Рыжов вдруг вскочил.
- Погодите... погодите, - бормотал он, - может, еще ничего, может, еще все в. порядке.
Он забегал по спальне торопливо и неуверенно, как слепой. Он шарил за печкой, тыкался в углы, заглядывал под тумбочки. Нашел забытый Серегой, заброшенный сапожный нож, сделанный из ножовочного полотна, ужасно обрадовался, схватил его дрожащими руками. И снова забегал по спальне.
Но больше Рыжов не нашел НИЧЕГО.
Всем было неловко и жалко смотреть на него. Все двадцать пять, они страстно желали ему удачи. Серега видел, как некоторые показывали ему глазами, где искать, но Рыжов не понимал.
Внезапно он остановился с опущенной низко головой, с висящими бессильно вдоль тела руками.
- Нет. Не могу, - проговорил он. - Не могу. Все.
Он долго разглядывал их, притихших, по очереди, всех. Потом вышел.
Больше они его никогда не видели. Он уволился и куда-то уехал.
ГЛАВА XI
Дней в конце месяца Балашов отчаянно не любил и даже, пожалуй, боялся. Он с удовольствием согласился бы отработать несколько лишних смен, только бы не заниматься склочной работой тех дней.
Вообще-то возня с любыми бумажками нагоняла на него зевотную тоску, а тут еще дело касалось денег.

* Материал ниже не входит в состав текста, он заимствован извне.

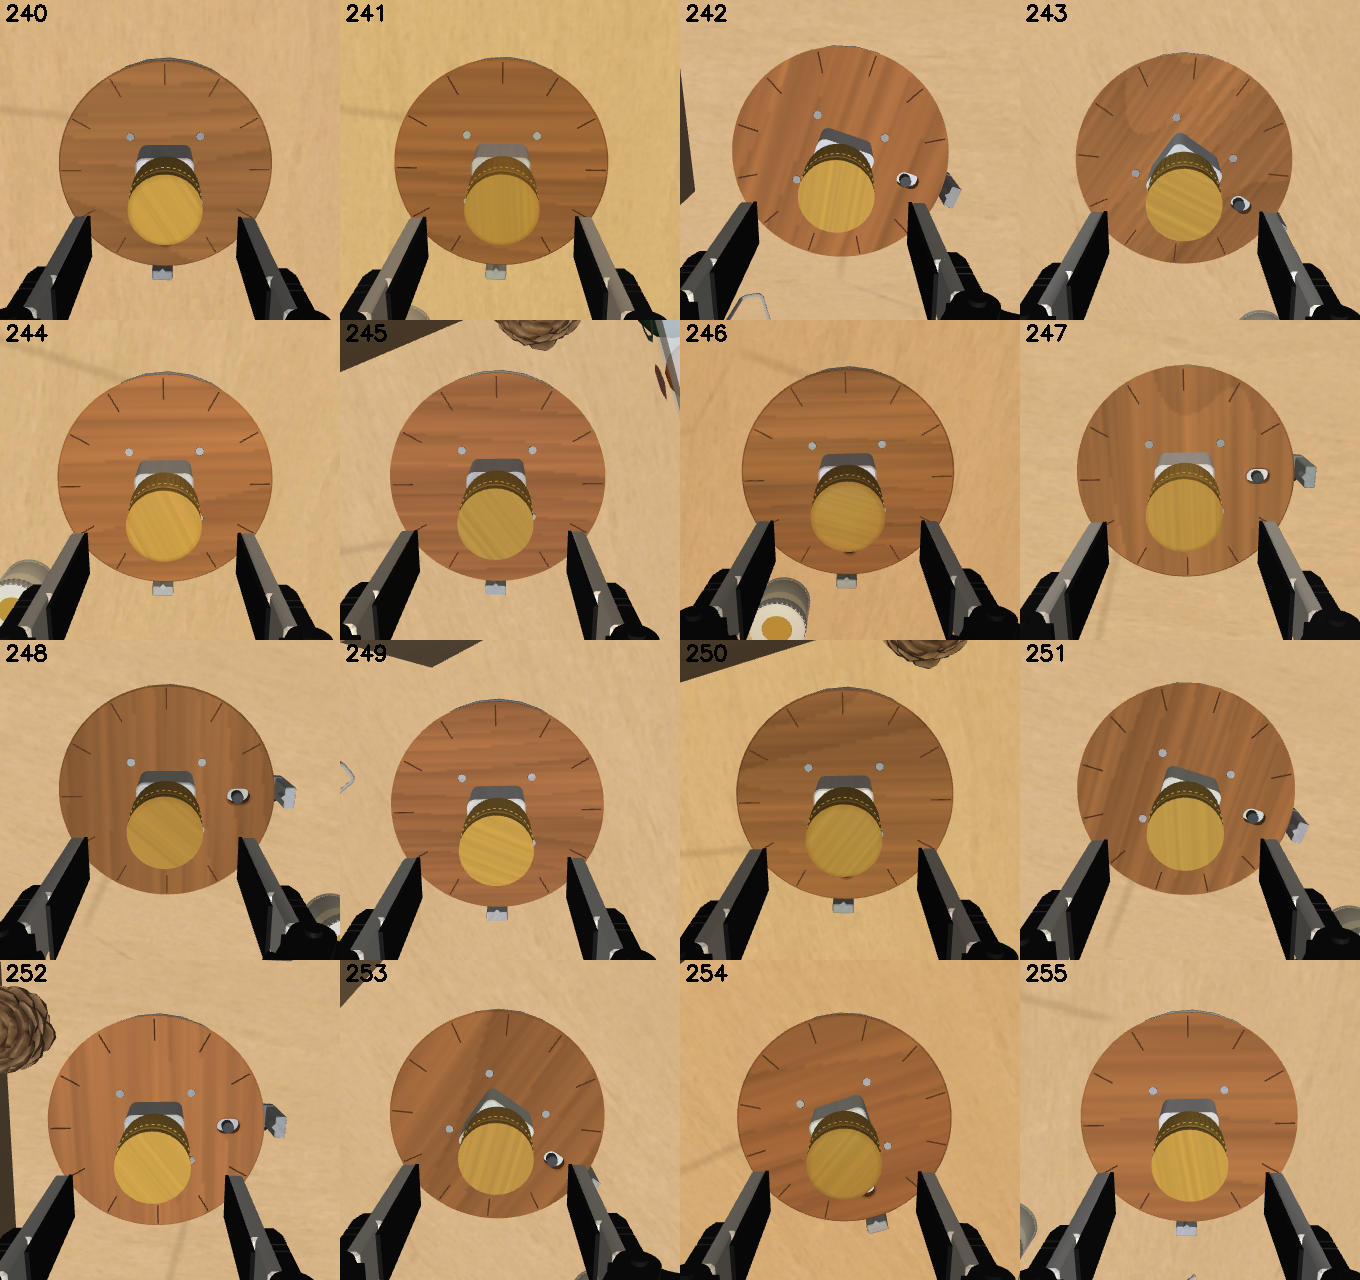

И не каких-нибудь абстрактных денег, которых и в глаза не увидишь, - в расчетах за транспорт, например, или в процентовках на выполненный объем работ, а денег живых, тех, что люди получают два раза в месяц в окошечках касс.
В общем, речь идет о многотрудном, кропотливом, чреватом самыми неожиданными обидами и скандалами деле - составлении нарядов. Или закрытии нарядов - как будет угодно.
Суть дела от этого не меняется.
И сколько ни откладывай, все равно наступит момент, когда придется обложиться справочниками, ценниками, техническими условиями и прочее, прочее. А обложившись, считать, сколько заработала бригада да сколько у кого сверхурочных часов, да сколько... много чего считать. Но это, в общем-то, полбеды, это элементарная арифметика. Делов-то! На "Соколе" тыр-тыр - покрутил ручкой, и готово. А вся загвоздка в том, чтобы точно выяснить, за что платить бригаде, то есть сколько и чего она, бригада, наработала.
И вот тут начинается.
Работали в разных местах. Одно закончили; другое еще нет; третье только начали; четвертое переделывали; пятое сгружали, перегружали, таскали, перетаскивали; шестое монтировали; налаживали седьмое. И так до бесконечности.
Причем во всем этом столько нюансов, сторон всяческих и граней, что черт ногу сломит.